Phillips Exeter Academy, ’16
2016 Adroit Prize for Poetry: Editors’ List

My father’s calloused hands
force sugarcane broken
as he pulls leaves clean
from stalks.

This dusty town fills our lungs
with stifled coughs. The wind
writhes between fingers clamped
across mouths. The sun
thrashes like a hooked trout.

I stop and bite a clean stalk
and taste faint honey and dirt.
He smacks his palm against
the back of my head, gestures
to the teeming field.
I begin to pull again.

The wind whips a stem
across my back.
My cries are swept away.

I watch three heavy shoots
smash my father’s face.
He bites and suckles his bleeding lip
and wipes his cut cheek.
His eyes never leave his hands.

A dust storm approaches
on the horizon.
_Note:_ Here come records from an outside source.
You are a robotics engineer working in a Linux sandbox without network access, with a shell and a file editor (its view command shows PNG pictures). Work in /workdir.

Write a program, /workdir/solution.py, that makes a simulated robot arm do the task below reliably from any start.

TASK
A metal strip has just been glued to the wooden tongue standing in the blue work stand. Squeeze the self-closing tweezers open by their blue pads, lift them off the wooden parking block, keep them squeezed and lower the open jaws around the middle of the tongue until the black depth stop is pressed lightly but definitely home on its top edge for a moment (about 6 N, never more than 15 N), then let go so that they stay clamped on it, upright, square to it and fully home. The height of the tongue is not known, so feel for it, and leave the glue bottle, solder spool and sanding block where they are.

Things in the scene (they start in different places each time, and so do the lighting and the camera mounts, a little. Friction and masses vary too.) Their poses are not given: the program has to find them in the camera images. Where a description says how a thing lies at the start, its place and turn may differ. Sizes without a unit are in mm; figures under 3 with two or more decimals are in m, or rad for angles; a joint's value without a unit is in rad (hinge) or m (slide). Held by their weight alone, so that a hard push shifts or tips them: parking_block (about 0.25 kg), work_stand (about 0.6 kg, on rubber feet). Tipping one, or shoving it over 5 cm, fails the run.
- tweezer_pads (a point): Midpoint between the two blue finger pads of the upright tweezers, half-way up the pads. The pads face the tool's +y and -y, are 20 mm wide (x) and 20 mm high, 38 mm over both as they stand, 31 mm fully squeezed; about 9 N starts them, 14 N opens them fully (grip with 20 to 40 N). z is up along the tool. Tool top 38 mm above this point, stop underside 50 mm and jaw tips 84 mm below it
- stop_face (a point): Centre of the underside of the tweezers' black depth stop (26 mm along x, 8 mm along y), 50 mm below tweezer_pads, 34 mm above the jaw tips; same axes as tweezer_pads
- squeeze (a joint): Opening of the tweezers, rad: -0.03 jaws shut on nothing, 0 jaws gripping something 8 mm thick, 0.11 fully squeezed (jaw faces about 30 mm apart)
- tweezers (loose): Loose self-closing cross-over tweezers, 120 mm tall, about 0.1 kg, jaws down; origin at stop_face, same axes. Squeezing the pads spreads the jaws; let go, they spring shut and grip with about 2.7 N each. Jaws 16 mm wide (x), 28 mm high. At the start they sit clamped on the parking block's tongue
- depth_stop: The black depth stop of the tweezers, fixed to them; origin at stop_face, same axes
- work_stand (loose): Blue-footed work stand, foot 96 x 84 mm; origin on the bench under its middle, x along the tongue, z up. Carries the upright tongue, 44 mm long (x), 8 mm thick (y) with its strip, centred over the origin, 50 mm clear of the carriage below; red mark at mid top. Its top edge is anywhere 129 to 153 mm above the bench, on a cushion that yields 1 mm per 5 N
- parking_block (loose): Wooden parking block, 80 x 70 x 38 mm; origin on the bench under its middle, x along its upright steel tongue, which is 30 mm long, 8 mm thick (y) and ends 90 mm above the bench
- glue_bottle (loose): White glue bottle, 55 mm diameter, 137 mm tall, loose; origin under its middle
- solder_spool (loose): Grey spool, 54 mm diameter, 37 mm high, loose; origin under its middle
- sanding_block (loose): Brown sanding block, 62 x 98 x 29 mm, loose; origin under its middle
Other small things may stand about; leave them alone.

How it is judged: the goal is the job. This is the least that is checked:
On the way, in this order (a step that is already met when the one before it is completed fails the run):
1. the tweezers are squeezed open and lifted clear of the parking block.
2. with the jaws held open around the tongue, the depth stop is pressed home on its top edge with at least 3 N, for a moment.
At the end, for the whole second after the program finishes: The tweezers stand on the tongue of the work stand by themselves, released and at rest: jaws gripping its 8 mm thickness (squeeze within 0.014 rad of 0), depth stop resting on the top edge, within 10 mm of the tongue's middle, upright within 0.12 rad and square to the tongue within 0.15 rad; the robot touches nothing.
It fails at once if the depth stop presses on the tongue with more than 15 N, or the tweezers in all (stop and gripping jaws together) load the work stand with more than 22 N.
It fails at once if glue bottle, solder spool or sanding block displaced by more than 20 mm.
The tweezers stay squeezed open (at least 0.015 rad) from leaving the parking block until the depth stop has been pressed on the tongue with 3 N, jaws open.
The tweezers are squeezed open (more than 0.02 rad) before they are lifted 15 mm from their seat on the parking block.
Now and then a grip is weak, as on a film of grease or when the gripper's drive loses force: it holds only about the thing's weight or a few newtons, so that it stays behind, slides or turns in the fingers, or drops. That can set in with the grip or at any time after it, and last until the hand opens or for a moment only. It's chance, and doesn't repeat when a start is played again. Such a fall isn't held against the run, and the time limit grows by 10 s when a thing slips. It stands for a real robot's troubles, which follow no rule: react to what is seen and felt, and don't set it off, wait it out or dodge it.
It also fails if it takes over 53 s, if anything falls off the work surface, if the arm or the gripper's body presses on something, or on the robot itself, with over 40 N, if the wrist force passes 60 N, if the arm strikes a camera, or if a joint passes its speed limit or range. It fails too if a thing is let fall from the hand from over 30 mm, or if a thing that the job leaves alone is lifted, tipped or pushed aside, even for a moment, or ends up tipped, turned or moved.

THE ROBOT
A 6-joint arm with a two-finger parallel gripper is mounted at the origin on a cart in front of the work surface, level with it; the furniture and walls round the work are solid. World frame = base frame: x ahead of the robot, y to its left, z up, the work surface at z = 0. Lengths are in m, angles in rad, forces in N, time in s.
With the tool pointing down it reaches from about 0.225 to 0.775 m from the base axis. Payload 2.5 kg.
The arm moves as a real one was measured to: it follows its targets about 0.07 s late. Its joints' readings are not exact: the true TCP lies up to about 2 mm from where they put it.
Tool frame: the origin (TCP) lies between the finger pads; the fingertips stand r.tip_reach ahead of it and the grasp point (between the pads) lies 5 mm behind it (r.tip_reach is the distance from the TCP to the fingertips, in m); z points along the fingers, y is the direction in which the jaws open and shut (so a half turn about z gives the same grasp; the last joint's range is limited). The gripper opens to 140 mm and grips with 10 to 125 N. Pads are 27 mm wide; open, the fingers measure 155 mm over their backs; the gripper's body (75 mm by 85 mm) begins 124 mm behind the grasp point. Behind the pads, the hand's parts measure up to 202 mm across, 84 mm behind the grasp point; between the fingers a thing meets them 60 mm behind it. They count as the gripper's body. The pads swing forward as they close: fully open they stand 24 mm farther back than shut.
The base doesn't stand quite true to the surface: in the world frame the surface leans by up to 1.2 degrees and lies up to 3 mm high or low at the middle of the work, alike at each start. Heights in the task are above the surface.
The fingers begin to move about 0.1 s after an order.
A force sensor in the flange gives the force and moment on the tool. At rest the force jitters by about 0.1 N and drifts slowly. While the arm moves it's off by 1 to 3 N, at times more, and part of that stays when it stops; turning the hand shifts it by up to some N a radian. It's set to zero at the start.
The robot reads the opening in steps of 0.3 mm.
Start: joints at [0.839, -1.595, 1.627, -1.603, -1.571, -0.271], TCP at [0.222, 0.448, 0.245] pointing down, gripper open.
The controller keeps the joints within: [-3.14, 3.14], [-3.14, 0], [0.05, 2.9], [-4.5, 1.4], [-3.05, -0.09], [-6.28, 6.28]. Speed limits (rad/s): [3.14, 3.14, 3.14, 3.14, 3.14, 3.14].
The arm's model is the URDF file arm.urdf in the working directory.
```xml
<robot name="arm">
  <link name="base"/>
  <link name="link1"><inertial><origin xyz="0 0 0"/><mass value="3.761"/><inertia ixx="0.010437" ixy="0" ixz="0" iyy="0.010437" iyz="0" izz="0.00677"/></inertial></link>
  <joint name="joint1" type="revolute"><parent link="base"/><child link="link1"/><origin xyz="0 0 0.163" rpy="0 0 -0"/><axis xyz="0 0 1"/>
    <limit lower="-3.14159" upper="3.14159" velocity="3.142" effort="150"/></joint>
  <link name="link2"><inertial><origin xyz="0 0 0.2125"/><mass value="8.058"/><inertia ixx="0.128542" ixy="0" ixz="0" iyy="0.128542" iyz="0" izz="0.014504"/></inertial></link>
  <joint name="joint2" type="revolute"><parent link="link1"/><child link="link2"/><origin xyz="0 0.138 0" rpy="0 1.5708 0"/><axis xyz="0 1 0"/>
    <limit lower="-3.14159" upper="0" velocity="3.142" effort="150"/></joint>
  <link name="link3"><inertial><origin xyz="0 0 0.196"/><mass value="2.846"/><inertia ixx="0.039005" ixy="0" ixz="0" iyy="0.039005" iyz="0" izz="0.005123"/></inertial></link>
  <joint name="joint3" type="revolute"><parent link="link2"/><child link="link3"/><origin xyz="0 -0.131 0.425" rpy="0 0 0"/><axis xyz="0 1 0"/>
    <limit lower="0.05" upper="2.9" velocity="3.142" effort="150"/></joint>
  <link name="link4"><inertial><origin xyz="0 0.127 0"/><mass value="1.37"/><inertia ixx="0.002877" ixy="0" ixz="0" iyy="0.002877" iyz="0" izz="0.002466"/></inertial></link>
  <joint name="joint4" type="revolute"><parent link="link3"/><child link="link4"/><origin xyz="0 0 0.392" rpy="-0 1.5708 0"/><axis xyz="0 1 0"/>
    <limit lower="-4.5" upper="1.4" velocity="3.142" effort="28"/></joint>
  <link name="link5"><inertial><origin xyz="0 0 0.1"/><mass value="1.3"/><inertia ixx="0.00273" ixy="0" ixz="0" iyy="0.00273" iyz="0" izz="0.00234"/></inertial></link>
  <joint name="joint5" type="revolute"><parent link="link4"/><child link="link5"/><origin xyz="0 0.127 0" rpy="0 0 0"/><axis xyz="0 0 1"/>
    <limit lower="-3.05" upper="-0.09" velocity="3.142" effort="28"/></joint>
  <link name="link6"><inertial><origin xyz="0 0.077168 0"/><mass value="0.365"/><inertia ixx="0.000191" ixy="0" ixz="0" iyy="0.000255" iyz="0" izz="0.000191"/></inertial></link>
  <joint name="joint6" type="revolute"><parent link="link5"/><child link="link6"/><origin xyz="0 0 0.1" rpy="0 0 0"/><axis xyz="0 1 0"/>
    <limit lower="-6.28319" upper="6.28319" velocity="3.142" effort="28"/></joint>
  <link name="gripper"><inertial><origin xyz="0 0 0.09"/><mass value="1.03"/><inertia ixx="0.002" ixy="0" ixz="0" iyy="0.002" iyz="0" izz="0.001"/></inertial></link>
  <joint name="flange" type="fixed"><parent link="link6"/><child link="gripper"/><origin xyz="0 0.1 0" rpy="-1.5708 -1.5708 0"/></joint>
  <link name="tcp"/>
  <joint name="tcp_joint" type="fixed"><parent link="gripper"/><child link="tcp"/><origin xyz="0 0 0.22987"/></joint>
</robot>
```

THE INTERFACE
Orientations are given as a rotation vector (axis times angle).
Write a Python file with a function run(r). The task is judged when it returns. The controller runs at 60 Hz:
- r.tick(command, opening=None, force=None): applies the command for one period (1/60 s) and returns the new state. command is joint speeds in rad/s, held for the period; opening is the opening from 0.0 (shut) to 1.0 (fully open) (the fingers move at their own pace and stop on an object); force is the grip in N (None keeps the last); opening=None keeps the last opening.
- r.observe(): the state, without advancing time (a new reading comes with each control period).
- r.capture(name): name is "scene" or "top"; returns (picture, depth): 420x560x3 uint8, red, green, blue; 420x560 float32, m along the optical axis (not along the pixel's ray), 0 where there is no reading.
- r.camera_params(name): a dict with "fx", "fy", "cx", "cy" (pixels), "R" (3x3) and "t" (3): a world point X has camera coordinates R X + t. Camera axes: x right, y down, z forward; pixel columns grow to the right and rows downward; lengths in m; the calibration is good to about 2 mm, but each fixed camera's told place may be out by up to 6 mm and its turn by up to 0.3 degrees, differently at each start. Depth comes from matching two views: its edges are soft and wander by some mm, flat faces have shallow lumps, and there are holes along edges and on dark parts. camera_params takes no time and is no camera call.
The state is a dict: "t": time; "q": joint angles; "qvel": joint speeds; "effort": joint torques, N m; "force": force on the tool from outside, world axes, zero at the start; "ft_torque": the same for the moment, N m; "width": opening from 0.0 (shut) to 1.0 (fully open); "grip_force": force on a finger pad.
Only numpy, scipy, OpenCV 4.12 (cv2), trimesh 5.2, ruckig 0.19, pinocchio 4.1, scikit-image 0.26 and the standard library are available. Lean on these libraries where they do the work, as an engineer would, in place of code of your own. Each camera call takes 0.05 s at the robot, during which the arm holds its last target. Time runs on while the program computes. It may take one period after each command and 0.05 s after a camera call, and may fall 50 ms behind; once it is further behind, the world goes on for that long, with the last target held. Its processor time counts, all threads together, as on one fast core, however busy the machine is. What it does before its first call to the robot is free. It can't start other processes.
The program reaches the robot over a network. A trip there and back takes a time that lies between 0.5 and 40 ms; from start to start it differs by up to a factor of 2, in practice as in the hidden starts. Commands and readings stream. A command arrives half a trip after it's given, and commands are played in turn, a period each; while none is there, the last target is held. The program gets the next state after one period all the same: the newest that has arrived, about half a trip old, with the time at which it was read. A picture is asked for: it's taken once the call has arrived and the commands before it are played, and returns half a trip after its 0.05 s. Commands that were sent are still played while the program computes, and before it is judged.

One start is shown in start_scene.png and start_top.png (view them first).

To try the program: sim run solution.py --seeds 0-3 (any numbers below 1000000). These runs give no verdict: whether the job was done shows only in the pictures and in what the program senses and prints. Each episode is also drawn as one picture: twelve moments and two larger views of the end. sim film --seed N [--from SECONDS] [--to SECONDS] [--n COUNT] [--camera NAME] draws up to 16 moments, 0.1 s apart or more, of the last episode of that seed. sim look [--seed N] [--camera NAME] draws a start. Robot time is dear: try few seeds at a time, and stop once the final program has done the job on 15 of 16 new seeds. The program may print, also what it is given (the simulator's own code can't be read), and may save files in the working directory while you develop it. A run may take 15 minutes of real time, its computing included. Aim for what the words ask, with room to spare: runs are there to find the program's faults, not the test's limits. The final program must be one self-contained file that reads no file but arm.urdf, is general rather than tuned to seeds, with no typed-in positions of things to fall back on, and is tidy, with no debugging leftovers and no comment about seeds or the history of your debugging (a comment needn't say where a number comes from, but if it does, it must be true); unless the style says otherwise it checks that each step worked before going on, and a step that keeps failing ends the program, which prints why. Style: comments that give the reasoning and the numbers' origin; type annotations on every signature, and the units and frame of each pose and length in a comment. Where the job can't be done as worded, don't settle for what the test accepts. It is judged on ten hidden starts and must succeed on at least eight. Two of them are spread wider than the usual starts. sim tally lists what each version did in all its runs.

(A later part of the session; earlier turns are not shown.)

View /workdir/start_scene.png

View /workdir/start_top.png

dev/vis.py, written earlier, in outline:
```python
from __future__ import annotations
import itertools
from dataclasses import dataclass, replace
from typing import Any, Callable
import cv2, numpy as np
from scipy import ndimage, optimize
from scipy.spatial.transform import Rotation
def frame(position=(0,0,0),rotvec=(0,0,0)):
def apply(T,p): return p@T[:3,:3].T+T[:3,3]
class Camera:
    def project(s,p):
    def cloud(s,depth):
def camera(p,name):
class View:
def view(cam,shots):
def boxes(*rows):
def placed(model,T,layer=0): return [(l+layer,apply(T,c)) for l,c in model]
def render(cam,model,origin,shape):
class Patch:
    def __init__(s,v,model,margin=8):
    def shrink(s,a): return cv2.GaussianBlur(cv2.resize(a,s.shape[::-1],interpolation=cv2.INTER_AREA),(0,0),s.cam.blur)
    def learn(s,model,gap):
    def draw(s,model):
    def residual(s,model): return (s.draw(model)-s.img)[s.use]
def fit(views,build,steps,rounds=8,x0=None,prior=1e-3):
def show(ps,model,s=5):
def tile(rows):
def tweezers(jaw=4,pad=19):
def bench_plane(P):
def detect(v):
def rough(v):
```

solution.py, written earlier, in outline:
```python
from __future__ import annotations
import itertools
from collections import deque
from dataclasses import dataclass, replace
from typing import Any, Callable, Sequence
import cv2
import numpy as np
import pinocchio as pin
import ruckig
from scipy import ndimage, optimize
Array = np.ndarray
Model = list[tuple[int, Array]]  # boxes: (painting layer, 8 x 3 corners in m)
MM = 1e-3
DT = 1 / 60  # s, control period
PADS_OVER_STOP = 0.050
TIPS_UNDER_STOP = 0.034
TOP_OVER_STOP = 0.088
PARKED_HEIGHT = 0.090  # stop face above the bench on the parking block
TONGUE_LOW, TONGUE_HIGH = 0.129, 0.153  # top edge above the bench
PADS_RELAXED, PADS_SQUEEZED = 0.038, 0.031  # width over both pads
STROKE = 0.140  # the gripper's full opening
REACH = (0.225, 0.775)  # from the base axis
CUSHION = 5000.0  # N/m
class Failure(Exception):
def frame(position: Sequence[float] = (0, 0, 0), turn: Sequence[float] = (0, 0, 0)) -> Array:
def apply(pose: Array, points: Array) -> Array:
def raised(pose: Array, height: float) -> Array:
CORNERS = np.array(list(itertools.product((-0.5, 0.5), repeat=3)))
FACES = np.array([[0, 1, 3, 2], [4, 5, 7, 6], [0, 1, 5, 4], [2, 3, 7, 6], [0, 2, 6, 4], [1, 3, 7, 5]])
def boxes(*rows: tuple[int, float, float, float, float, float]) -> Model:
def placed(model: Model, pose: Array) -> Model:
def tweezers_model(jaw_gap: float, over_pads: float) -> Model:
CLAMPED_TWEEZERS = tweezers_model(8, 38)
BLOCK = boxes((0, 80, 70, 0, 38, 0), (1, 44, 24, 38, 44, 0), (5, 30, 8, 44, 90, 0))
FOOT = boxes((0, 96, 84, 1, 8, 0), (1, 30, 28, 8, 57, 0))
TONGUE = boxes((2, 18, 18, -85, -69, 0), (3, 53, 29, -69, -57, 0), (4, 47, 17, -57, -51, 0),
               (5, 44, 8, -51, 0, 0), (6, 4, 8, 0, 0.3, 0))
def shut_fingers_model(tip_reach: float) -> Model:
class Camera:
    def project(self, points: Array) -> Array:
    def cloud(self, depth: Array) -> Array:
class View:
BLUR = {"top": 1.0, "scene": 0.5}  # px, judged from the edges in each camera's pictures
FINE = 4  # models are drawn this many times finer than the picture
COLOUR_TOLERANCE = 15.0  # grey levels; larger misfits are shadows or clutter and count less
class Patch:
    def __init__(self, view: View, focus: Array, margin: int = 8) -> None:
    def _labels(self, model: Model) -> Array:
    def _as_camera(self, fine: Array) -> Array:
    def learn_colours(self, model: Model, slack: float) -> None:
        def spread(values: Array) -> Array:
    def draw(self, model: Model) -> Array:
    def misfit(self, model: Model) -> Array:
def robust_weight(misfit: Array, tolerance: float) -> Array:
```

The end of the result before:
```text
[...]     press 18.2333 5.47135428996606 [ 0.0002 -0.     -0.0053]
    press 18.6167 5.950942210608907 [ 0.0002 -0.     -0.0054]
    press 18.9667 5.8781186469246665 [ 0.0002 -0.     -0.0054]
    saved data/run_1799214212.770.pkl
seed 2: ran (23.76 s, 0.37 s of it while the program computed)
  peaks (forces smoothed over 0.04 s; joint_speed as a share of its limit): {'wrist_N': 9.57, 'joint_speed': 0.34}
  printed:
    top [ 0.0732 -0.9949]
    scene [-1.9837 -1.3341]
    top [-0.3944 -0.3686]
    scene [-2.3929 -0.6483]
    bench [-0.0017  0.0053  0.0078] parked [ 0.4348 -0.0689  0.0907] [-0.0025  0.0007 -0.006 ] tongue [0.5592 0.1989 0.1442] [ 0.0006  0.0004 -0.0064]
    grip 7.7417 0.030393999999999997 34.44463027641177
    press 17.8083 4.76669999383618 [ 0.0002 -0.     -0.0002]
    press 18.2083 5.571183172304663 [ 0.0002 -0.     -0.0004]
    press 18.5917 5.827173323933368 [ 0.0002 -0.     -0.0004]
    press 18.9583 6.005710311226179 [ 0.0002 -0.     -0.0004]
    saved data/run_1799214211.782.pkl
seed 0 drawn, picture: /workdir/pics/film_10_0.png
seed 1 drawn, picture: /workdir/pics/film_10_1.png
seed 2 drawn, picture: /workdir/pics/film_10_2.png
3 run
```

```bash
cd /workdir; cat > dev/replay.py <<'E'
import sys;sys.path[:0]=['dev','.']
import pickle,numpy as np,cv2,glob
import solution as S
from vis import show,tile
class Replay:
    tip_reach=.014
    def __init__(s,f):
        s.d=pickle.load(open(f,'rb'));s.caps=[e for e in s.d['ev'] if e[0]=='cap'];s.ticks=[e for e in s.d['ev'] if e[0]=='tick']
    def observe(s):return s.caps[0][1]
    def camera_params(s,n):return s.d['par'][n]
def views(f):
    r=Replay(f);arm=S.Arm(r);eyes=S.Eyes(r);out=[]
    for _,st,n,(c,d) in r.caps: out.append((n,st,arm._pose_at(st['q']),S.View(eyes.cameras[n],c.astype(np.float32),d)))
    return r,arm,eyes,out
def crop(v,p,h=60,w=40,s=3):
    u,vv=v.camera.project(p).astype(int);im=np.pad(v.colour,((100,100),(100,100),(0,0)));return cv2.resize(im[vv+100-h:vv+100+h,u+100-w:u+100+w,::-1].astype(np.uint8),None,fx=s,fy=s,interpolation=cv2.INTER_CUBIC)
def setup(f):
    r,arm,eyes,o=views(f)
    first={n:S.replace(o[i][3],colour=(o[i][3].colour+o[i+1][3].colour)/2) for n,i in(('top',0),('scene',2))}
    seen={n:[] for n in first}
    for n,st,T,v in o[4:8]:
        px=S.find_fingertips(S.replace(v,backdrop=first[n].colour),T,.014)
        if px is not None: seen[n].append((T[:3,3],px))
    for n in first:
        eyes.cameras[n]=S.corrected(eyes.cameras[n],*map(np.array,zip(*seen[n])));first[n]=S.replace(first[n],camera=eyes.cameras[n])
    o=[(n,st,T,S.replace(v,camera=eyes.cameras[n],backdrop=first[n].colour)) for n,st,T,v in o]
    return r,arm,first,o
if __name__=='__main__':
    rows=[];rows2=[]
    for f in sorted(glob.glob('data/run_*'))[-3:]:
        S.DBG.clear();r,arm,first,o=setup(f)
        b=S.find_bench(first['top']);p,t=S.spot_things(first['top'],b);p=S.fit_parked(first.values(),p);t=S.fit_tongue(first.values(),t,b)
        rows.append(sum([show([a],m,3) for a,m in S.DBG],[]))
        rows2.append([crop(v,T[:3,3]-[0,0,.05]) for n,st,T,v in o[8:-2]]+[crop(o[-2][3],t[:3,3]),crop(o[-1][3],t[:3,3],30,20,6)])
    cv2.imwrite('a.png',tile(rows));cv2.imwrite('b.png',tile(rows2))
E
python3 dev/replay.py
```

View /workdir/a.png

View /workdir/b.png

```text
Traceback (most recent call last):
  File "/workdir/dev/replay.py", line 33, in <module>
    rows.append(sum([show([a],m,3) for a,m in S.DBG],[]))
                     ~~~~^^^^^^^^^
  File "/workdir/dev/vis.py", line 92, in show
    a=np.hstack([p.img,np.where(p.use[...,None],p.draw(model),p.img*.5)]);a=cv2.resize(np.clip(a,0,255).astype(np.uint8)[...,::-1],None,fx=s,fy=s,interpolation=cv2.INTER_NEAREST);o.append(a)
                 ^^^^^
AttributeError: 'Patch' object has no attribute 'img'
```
Pebbles bite our faces.
My father erodes beside me
as we rip sugarcane with faces down
until dawn.

 

Alex Zhang is a senior at Phillips Exeter Academy from Portage, Michigan. His poetry has been recognized by the Foyle Young Poets of the Year Award, the Scholastic Art & Writing Awards, and Sierra Nevada College. Most recently, he received a Gold Medal for Writing Portfolio from the 2016 Scholastic Art & Writing Awards.